Um 4 Uhr 15 ergattere ich endlich ein Ticket für Donnerstagnachmittag. Nicht die Traumverbindung, aber ich bleibe mit Anschlussflug bei 900 Dollar. Das ist viel Geld für mich, mehr als die Hälfte meines monatlich verfügbaren Einkommens nach Miete und Auto. Aber ich war noch nie so froh, eine hohe Rechnung zu sehen. 

Mein Flug von Berlin nach Frankfurt hebt um 13:30 Uhr ab, also gönne ich mir gute zwei Stunden Schlaf, von kurz nach fünf bis halb acht. Zwischendurch ruft mein Vater an, er hat nach seiner Nachtschicht die Nachrichten gesehen. Ich reagiere angespannt: "Du hast uns gerade aufgeweckt, weißt du das? Ich hab alles im Griff, melde mich später." Er legt auf. Am Nachmittag entschuldige ich mich.

11 Uhr. Ich fahre zum Flughafen Berlin-Tegel. Und sehe dort den Rapper Sido – ob er wohl auch umgebucht hat?
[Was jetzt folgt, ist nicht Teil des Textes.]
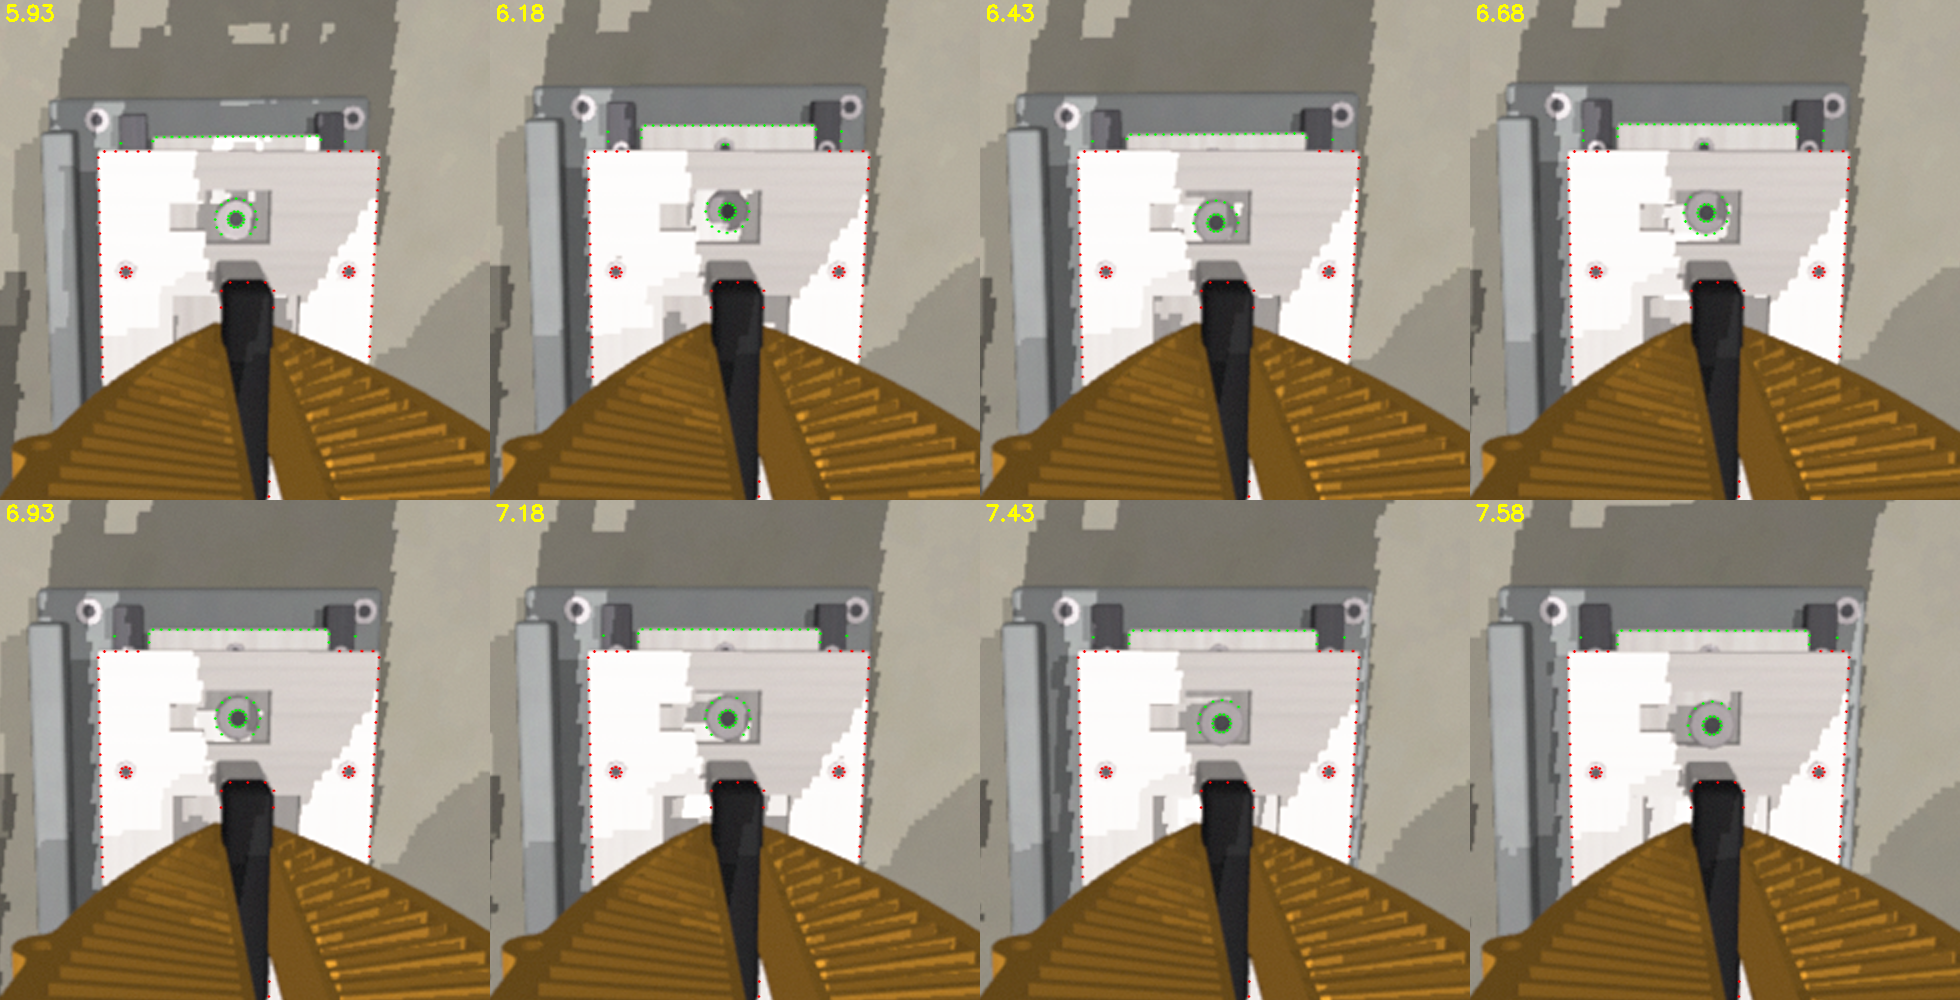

Mein Flug nach Frankfurt ist bis auf eine Handvoll Sitze ausgebucht. Als ich dann in Frankfurt meine beiden Koffer zum Gate rolle, staune ich. Fast nichts los im Terminal A des größten Flughafens Europas. Die wenigen Passagiere, die wie ich überpünktlich sind, halten großen Abstand zueinander.